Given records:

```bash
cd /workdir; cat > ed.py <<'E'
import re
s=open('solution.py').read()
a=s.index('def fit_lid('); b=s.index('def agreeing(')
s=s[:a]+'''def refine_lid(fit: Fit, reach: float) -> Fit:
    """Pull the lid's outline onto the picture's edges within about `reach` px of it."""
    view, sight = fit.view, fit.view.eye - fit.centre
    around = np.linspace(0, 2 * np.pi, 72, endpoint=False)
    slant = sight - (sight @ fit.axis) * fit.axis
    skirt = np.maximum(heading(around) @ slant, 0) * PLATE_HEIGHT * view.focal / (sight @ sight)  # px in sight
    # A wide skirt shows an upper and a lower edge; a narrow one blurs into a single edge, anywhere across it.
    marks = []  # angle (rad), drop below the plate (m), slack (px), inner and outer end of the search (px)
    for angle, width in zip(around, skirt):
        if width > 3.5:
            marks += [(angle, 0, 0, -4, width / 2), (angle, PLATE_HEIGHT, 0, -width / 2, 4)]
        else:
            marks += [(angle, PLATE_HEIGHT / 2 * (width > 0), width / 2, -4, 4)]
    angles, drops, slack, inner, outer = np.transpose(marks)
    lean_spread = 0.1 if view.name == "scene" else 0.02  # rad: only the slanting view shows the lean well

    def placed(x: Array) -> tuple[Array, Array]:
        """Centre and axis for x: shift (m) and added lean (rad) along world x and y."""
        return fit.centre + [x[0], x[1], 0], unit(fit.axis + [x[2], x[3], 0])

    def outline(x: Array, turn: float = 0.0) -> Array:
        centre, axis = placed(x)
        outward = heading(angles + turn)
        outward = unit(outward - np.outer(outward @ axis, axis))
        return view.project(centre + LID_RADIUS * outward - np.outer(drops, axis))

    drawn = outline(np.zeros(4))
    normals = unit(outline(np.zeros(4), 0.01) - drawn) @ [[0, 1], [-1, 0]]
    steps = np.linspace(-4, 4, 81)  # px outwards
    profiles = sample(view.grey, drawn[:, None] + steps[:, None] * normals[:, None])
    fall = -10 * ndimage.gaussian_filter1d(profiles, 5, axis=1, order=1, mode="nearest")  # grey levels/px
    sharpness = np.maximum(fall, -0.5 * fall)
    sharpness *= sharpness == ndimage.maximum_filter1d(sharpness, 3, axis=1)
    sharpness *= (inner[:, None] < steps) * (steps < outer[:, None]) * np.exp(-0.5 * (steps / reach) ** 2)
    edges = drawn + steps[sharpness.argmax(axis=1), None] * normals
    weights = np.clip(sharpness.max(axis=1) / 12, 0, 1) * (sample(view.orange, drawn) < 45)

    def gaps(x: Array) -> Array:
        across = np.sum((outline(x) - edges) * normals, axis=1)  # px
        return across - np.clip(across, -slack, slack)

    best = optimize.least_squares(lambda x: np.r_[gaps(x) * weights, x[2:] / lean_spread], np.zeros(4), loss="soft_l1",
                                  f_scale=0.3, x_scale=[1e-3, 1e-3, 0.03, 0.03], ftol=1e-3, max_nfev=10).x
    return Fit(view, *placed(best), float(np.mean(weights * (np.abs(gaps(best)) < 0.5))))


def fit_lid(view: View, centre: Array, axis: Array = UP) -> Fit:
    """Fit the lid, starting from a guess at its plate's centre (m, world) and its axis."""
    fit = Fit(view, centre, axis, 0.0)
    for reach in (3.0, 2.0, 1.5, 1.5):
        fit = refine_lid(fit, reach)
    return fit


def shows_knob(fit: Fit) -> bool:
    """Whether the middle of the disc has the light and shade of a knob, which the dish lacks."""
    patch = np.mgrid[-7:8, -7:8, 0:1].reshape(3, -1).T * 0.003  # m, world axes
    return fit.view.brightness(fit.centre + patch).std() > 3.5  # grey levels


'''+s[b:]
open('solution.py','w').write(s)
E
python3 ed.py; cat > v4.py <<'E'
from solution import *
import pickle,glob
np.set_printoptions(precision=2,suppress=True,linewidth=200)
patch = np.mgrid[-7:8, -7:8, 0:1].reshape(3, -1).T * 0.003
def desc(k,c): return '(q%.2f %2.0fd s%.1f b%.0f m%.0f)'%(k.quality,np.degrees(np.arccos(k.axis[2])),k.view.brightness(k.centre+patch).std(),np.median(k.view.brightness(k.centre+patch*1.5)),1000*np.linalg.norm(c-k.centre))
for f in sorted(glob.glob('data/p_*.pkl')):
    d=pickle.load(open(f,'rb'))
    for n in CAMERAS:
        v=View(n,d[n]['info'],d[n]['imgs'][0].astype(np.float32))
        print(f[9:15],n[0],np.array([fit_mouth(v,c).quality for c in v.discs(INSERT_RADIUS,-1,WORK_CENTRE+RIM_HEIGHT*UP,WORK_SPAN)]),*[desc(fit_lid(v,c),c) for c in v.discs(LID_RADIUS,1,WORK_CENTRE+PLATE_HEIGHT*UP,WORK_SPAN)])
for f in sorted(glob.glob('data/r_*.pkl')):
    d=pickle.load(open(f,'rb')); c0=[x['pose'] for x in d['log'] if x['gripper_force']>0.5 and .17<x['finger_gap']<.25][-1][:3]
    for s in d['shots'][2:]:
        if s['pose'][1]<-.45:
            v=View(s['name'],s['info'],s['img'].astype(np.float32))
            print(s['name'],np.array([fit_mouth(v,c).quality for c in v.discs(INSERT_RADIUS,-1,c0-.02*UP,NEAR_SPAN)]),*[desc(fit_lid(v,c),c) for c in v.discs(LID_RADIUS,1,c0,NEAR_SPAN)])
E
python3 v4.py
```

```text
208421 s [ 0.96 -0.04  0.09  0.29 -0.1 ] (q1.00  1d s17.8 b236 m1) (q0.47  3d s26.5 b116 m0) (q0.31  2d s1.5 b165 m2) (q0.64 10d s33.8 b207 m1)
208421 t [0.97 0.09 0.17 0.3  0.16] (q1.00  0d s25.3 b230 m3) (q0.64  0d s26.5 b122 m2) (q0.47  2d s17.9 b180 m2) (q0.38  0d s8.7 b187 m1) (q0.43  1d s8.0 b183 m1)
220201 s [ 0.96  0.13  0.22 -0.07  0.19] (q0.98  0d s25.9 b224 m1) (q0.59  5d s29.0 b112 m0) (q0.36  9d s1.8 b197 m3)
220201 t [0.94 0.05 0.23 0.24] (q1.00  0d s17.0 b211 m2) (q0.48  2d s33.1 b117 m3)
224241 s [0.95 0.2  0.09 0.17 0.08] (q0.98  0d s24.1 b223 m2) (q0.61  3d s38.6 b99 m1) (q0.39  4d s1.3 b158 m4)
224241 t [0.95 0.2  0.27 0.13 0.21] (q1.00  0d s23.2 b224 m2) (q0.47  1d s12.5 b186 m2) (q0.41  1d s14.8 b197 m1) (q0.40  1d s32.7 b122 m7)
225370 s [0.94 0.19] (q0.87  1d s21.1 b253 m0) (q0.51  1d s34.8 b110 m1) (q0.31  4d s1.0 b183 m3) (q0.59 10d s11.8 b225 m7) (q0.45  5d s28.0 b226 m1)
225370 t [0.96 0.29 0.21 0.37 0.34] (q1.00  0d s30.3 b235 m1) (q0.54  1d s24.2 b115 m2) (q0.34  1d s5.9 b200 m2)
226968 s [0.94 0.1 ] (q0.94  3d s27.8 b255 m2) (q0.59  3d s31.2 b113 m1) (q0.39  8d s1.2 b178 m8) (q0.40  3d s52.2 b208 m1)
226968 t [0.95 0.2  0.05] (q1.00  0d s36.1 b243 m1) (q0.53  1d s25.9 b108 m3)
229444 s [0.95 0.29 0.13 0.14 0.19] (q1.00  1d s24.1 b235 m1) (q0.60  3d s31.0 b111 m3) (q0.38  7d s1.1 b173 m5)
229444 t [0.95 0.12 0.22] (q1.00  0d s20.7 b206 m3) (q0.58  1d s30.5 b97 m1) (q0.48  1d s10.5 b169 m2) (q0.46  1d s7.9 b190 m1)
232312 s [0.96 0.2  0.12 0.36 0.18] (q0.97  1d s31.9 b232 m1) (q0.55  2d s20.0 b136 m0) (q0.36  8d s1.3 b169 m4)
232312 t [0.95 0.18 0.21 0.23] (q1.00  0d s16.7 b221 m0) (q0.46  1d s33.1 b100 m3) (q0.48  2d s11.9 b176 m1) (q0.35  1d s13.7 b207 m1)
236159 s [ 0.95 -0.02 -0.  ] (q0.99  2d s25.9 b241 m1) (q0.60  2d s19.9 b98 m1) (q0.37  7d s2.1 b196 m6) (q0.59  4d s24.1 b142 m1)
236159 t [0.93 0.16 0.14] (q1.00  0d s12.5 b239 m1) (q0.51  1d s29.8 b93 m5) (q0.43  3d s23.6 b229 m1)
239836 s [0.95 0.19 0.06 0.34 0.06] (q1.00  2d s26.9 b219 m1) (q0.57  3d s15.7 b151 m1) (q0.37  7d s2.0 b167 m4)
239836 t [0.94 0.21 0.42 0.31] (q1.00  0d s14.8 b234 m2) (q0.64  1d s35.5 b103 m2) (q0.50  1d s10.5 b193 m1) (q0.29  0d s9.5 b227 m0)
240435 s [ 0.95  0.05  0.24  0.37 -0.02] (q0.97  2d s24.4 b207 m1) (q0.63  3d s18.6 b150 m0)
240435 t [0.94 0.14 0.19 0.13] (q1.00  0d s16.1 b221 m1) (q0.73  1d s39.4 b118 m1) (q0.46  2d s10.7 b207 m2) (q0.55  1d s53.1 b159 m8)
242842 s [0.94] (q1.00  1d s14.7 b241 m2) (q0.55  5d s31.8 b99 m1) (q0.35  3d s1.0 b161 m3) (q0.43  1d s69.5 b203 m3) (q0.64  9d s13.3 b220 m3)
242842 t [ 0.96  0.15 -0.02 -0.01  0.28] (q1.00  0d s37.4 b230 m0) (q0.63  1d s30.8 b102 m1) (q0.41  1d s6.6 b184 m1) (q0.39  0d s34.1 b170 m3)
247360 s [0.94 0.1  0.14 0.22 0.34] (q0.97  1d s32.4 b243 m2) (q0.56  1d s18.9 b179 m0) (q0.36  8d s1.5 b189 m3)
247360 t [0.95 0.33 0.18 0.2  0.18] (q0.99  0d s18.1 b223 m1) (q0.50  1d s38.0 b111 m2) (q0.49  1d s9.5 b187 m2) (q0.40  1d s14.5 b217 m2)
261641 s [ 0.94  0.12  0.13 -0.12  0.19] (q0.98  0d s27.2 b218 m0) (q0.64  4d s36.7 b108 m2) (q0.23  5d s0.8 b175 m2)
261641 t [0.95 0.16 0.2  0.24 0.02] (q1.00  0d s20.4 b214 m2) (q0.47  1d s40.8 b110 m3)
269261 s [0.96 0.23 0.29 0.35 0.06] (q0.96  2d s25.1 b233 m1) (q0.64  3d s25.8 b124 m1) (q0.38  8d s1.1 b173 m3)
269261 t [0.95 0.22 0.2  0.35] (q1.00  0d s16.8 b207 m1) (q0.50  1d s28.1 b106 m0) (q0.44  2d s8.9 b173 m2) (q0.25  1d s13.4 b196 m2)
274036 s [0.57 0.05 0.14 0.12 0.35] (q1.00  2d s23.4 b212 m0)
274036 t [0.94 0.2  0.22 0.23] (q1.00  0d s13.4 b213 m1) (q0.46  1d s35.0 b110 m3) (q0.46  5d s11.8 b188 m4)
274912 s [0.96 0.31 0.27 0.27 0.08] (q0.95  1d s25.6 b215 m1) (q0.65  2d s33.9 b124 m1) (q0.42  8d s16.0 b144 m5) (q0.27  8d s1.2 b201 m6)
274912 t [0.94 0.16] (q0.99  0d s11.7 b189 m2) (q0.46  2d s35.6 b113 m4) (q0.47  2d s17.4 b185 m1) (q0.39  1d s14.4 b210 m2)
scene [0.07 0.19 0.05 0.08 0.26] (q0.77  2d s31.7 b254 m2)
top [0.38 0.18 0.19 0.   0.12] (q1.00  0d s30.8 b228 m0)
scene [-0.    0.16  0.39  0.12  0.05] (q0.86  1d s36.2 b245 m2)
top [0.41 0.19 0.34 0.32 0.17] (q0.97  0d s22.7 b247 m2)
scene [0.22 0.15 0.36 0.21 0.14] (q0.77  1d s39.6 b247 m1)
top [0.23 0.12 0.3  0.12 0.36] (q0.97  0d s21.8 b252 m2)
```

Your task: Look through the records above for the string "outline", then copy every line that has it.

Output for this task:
    """Pull the lid's outline onto the picture's edges within about `reach` px of it."""
    def outline(x: Array, turn: float = 0.0) -> Array:
    drawn = outline(np.zeros(4))
    normals = unit(outline(np.zeros(4), 0.01) - drawn) @ [[0, 1], [-1, 0]]
        across = np.sum((outline(x) - edges) * normals, axis=1)  # px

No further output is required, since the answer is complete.